All that advertising is buttressed by streams of scientific studies which sometimes seem to promise the moon — studies which are sometimes followed by later reports which say those same products were no more effective than placebos.

Still, we have become conditioned, says Advertising Age’s Rich Thomaselli, to expect nothing less than the ultimate.

"Come and try our brand; we'll do more for you… we have an answer for your problems,” Thomaselli says. “And it's not ‘take two aspirin and call me in the morning,’ or ‘an apple a day keeps the doctor away.’”

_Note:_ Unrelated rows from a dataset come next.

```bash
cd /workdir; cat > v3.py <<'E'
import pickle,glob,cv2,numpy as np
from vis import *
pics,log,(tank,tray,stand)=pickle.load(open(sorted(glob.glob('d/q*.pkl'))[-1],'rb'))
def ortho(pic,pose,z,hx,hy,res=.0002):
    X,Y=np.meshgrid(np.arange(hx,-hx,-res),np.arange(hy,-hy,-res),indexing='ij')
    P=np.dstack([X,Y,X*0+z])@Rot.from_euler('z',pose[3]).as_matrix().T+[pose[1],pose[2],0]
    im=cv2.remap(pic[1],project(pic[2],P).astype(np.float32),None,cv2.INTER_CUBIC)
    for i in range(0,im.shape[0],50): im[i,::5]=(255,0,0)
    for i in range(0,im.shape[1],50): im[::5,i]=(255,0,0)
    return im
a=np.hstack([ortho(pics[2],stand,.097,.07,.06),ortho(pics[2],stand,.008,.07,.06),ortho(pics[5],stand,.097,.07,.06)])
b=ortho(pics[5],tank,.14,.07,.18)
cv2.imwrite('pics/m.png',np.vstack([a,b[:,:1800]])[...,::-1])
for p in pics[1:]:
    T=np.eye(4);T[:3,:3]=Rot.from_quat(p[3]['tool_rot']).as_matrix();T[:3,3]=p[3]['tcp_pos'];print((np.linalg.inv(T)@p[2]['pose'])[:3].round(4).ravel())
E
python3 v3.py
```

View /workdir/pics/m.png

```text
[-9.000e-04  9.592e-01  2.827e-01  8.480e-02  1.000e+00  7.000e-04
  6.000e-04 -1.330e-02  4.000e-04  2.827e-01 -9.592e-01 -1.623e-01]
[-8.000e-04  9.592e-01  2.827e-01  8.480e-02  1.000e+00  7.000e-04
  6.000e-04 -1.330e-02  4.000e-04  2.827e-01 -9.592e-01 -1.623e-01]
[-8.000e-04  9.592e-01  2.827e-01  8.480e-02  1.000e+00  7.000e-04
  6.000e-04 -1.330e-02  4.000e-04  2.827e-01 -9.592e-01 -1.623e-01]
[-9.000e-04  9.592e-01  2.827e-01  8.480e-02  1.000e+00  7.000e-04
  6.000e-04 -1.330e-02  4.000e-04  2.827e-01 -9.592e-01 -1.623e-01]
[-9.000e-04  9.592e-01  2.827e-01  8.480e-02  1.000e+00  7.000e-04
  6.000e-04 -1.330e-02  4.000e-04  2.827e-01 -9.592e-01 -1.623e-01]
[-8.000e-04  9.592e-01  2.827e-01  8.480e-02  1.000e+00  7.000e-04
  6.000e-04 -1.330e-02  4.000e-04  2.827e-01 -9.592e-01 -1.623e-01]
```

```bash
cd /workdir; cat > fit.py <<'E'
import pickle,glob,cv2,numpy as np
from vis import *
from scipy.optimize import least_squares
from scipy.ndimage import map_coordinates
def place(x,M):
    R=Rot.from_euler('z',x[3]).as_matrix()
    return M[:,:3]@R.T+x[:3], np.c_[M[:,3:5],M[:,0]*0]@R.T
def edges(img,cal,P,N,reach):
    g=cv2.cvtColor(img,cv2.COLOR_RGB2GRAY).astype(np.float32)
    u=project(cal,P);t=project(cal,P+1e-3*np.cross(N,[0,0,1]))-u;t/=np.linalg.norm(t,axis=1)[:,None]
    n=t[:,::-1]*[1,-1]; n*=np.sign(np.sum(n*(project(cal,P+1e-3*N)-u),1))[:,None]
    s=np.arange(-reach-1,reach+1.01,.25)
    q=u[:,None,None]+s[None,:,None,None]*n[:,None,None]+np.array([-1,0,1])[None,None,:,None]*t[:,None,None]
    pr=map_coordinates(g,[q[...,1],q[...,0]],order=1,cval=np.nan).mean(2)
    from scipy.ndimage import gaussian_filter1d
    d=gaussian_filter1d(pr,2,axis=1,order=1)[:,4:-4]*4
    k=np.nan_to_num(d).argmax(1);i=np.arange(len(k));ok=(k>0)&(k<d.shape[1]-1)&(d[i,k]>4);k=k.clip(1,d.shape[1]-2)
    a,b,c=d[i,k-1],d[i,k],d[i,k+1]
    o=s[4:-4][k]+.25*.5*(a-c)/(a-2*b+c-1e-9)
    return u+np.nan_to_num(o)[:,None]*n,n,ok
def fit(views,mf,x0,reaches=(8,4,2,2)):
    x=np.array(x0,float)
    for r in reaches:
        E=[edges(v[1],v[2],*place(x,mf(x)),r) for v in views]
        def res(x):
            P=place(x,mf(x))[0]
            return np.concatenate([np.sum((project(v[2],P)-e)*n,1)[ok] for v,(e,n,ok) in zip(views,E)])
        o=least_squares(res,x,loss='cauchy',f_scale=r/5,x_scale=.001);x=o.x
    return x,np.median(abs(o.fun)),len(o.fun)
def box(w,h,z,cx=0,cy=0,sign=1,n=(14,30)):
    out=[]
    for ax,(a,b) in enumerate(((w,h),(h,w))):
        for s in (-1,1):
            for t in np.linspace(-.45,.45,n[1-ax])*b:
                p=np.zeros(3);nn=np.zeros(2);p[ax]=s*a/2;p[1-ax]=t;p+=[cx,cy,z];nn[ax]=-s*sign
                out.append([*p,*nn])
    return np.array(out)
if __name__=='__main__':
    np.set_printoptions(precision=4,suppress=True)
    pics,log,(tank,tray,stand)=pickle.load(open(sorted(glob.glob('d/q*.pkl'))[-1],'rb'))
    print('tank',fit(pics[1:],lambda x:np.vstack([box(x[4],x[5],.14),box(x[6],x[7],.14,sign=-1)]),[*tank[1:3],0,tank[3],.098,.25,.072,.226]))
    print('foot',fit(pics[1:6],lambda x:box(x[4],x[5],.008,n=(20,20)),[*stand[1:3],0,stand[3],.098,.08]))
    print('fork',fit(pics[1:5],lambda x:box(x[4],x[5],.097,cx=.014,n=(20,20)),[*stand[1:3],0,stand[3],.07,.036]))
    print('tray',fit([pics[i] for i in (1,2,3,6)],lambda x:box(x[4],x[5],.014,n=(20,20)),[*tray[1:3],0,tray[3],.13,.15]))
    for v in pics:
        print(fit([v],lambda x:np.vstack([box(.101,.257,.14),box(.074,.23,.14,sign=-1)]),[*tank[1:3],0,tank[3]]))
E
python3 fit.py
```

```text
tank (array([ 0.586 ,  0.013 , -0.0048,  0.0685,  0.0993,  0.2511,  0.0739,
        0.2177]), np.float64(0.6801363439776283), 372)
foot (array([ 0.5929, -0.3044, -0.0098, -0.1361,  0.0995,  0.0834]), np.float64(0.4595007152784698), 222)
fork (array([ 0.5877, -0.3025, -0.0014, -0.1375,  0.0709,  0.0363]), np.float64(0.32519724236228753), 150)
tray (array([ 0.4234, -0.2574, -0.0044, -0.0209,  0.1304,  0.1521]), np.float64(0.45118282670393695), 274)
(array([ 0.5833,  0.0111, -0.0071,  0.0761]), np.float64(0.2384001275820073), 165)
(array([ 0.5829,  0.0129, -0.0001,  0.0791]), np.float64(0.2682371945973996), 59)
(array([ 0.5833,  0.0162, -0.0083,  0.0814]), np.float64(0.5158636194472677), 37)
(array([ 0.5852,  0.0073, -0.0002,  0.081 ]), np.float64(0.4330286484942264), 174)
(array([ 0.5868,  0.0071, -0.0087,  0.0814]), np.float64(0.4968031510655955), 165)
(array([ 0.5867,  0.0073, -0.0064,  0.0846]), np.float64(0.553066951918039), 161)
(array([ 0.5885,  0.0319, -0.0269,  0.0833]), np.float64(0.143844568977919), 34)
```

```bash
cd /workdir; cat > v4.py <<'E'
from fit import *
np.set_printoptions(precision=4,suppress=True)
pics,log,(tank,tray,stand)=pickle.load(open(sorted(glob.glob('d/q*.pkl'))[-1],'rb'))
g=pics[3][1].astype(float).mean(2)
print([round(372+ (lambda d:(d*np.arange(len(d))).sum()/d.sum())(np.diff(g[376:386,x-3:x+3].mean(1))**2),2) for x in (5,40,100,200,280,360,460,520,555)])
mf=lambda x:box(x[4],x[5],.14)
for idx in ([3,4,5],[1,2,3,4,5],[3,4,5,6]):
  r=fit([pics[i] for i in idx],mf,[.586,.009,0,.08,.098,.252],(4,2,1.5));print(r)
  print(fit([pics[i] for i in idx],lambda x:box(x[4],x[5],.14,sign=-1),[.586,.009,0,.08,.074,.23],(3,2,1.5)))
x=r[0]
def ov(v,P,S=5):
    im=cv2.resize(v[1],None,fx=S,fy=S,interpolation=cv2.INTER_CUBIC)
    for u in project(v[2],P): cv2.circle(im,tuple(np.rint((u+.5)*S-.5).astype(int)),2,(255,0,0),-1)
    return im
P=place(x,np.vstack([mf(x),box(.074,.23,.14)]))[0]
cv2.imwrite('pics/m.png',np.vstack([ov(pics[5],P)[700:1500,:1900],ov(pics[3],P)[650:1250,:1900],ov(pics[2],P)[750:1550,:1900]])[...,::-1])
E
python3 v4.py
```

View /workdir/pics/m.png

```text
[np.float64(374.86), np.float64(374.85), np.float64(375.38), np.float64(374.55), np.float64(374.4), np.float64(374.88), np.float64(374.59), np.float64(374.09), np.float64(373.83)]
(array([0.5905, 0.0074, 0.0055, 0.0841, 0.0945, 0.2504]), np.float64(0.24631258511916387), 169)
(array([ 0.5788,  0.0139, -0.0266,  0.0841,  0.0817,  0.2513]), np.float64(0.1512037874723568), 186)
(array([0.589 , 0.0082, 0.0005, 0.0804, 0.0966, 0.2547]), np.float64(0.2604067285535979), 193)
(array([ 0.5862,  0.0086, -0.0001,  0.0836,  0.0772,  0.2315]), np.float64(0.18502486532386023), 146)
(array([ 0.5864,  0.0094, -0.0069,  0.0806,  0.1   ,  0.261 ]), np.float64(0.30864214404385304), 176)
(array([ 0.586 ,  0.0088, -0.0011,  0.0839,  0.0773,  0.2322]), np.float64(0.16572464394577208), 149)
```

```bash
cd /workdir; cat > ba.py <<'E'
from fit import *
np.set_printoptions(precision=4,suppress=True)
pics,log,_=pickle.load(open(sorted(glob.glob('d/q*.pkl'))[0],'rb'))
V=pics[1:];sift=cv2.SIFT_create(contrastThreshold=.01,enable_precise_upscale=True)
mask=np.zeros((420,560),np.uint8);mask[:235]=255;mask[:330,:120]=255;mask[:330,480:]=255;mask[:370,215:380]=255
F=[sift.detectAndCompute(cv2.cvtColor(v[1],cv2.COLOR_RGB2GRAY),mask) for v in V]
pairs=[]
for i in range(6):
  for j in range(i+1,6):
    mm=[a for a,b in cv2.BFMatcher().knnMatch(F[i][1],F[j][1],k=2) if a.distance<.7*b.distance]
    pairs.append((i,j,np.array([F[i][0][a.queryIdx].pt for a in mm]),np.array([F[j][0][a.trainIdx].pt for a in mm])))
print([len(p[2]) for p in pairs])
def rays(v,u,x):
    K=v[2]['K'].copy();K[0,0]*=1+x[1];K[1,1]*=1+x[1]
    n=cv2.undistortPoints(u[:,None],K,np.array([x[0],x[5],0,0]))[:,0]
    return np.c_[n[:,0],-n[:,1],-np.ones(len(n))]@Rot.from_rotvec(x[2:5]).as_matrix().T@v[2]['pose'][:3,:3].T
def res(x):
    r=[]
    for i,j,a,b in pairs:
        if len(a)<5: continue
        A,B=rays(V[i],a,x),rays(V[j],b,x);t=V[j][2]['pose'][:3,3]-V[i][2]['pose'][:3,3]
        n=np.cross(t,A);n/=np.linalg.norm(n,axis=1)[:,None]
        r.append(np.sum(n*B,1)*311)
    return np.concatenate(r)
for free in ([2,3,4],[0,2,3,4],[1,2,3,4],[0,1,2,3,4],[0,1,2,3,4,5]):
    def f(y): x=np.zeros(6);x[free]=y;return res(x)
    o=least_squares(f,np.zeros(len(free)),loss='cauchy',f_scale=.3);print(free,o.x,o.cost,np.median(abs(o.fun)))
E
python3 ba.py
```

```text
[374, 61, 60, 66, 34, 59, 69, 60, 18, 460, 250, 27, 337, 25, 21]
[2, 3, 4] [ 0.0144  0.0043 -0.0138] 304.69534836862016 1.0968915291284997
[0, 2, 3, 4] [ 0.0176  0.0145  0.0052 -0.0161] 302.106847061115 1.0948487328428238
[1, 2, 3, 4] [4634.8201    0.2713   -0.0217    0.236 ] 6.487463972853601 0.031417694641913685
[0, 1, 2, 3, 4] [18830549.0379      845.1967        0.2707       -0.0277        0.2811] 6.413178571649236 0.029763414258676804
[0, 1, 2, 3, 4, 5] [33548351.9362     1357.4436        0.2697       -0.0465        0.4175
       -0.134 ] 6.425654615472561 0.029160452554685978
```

Often lost in the commotion — and promotion — is old-fashioned common sense, which, for the last 32 years, family doctor Patrick Harr has been dispensing in Merryville, Mo.

“Sometimes it's better to do nothing,” Harr says. “There's nothing wrong with watchful waiting.”

Occasionally popular culture still esteems that low-key approach of the disheveled country doctor giving soda to relieve stomach pain. But nowadays how many physicians would dare recommend something that home-spun, with so many patients more informed — and misinformed — than ever before?

“It's almost like a topsy-turvy world that's gone upside down,” Harr says.

And that leaves a country full of patients wondering if what they're getting really is just what the doctor ordered?